Emsal Mahkeme Kararı Bursa 1. Asliye Ticaret Mahkemesi 2016/366 E. 2021/613 K. 08.06.2021 T.

Görüntülediğiniz mahkeme kararı kesinleşmiş bir karardır.

TÜRK MİLLETİ ADINA
T.C.
BURSA
1.ASLİYE TİCARET MAHKEMESİ
GEREKÇELİ KARAR

ESAS NO : 2016/366 Esas
KARAR NO : 2021/613

HAKİM : ..
KATİP : … …

DAVACI : … –

VEKİLİ : Av. ….
DAVALI : … –

VEKİLİ : Av. …..
DAVA : Alacak (Ticari Satımdan Kaynaklanan)
DAVA TARİHİ : 18/03/2015
KARAR TARİHİ : 08/06/2021
GEREKÇELİ KARARIN
YAZILDIĞI TARİH : 21/06/2021
Mahkememizde görülen davanın açık yargılamasında,
GEREĞİ DÜŞÜNÜLDÜ:
Davacı vekili dava dilekçesinde özetle: davacı şirket ve davalı şirket arasında iş sahibi prens Saud El- Kahabere ait Çengelköy – Üsküdar adresinde bulunan Sultan Makamı projesine ilişkin 3 adet villanın tadilat işi için işbirliği yapılması hususunda sözleşme imzalandığı sözleşmeye göre inşaatın 2014 Aralık veya 2015 Ocak ayı ortalarında tmamalanması planlanarak bu konuda anlaşmaya varıldığı fakat işverenden kaynaklanan sebeplerle işin tamamlanmasının 2015 yılı Mart ayına kadar uzadığı ayrıca bu tarihte sözleşmenin usulüne uygun yerine getirilmediği eksik ifa olduğu ve bu eksikliklerin davacı tarafça tamamlandığını davalı şirketin 2014 Kasım ayında işverenden avans ve hakedişler olarak toplam 4.583.321,06 USD tahsil edildiğini davacı tarafından yapılan genel giderlerin mahsubuna ilişkin ödemelerin davalı tarafça yapılmadığının bu nedenle fazlaya dair hakları saklı kalmak kaydıyla 100.000,00 TL nin davalıdan tahsili ile davacıya verilmesini talep ve dava etmiştir.
Davalı vekili cevap dilekçesinde özetle; yetki itirazında bulunduğunu, taraflar arasında sözleşme konusunda uyuşmazlık olmadığını davacı tarafın sözleşmeye aykırı davranarak işi yarım bıraktığını ve davalı şirketi büyük bir maddi sıkıntıya düşürdüğüne ilişkin davalı tarafla yaptığı yazışmaların davalı şirketi sözleşmenin feshi aşamasına getirdiğini ve davalı şirketin ticari itibarının kaybolmasına neden olduğunu , davacı şirketin masraf alacağı bulunmadığını davalı şirketin hali hazırda davacı şirketten 365.713,00 TL avans alacağının olduğunu bu nedenle davanın reddine karar verilmesi gerektiğini beyan etmiştir.
Delillerin Değerlendirilmesi Ve Gerekçe;
Taraflar arasındaki uyuşmazlık sözleşme gereklerini yerine getirmemek eksik ifadan kaynaklanmaktadır.
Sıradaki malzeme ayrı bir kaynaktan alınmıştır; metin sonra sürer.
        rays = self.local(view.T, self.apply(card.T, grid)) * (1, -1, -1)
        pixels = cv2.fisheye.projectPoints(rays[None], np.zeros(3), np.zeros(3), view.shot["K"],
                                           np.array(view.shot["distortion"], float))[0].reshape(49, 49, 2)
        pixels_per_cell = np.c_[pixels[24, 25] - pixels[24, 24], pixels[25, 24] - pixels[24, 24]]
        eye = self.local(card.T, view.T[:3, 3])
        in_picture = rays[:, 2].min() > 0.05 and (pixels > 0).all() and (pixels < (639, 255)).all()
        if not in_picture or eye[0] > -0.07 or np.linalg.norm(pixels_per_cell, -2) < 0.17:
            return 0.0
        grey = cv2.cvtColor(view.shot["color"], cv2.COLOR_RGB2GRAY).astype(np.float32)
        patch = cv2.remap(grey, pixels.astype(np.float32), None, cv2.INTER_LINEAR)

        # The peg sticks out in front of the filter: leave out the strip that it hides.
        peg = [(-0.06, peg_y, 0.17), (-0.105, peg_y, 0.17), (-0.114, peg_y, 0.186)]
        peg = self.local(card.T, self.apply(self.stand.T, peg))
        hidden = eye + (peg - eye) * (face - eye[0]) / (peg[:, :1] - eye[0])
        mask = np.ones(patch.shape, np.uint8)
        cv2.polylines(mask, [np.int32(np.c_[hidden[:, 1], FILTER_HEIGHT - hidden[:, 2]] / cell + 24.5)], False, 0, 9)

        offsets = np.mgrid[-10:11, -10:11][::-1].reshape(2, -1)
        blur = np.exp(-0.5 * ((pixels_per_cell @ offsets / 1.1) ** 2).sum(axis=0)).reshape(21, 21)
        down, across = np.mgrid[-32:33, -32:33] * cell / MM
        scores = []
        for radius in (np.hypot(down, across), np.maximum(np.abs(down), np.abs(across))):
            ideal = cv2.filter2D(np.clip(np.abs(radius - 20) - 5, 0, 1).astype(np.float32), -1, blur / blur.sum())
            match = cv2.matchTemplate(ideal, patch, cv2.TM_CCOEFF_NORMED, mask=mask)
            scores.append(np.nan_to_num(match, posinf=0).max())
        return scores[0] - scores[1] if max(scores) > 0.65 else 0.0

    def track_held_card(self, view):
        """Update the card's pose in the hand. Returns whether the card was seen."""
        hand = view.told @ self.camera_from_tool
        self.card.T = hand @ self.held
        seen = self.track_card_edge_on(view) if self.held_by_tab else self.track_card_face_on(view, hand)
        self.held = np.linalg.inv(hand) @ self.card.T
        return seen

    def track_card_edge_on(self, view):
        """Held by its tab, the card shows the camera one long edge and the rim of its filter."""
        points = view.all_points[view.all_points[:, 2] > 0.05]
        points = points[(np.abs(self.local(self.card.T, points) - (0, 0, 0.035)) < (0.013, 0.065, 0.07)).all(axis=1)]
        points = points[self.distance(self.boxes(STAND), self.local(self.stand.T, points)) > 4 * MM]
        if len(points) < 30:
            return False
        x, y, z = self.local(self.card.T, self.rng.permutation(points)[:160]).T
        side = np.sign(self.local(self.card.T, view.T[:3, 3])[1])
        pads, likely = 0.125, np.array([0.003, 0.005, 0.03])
Taraflar arasındaki sözleşme eser sözleşmesidir.
Davacı şirket ve davalı şirket arasında iş sahibi prens Saud El- Kahabere ait Çengelköy – Üsküdar adresinde bulunan Sultan Makamı projesine ilişkin 3 adet villanın tadilat işi için işbirliği yapılması hususunda sözleşme imzalandığı sözleşmeye göre inşaatın 2014 Aralık veya 2015 Ocak ayı ortalarında tamamlanması planlanarak bu konuda anlaşmaya varıldığı fakat işverenden kaynaklanan sebeplerle işin tamamlanmasının 2015 yılı Mart ayına kadar uzadığının , ayrıca bu tarihte sözleşmenin usulüne uygun yerine getirilmediği eksik ifa olduğu ve bu eksikliklerin davacı tarafça tamamlandığını davalı şirketin 2014 Kasım ayında işverenden avans artı hakedişler olarak toplam 4.583.321,06 USD tahsil edildiği kendileri tarafından yapılan genel giderlerin mahsubuna ilişkin ödemelerin davalı tarafça yapılmadığının iddia edildiği davalı tarafın süresinde sunduğu cevap dilekçesinde yetki itirazında bulunduğu, taraflar arasında sözleşme konusunda uyuşmazlık olmadığı davacı tarafın sözleşmeye aykırı davranarak işi yarım bıraktığı ve davalı şirketi büyük bir maddi sıkıntıya düşürdüğüne ilişkin davalı tarafla yaptığı yazışmaların davalı şirketi sözleşmenin feshi aşamasına getirdiği ve davalı şirketin ticari itibarının kaybolmasına neden olduğu, davacı şirketin masraf alacağı bulunmadığı davalı şirketin hali hazırda davacı şirketten 365.713,00 TL avans alacağının iddia edildiği görülmüştür.
İstanbul 8. Sulh Hukuk Mahkemesi’nin 2015/…. D.iş sayılı dosyası ile tespit yapılmış düzenlenen 23.02.2015 tarihli raporda; delil tespitine konu olan villalarda yapılan teknik, ölçüm ve irdeleme neticesinde mevcut inşai durum yukarıda olduğu gibi tespit edildiği, şantiye içerisinde yoğun bir inşai çalışmanın süregeldiği anlaşıldığı, sözleşmenin feshinden bu yana geçen süre içerisinde şantiye içinde yaklaşık 40 kişinin günde 16 saat çalıştığı, aradan geçen süre içerisinde üretilen işlerde karşı taraf olan … Yapı ve Proje Yönetimi A.Ş. herhangi bir katkısının olmadığı belirtildiği tespit edilmiştir.
Mahkememizce dava dosyasının bütün olarak İstanbul Anadolu Nöb. Asliye Ticaret Mahkemesine gönderilmesi ile dava dosyası, ibraz edilen deliller ve üzerinde ve mahallinde keşif ve bilirkişi incelemesi yapılarak ve de taraflara ait ticari defter ve dayanağı kayıtlar üzerinde de ayrıca inceleme yapılarak davalı tarafından yapımı taahhüt edilen sözleşme ile yükümlenilen adresi dosyada yazılı yerde bulunan 3 adet villanın ince inşaat işleri ve saha düzenleme işlerinin davacı … şirketi ile birlikte yapılması konulu sözleşme kapsamında davacı yanın sözleşme ve hak edişler kapsamında talep edebileceği masraflar ve hak ediş tutarının neden ibaret olabileceği konularında rapor tanzim edilmesinin istenilmesine karar verilmiştir.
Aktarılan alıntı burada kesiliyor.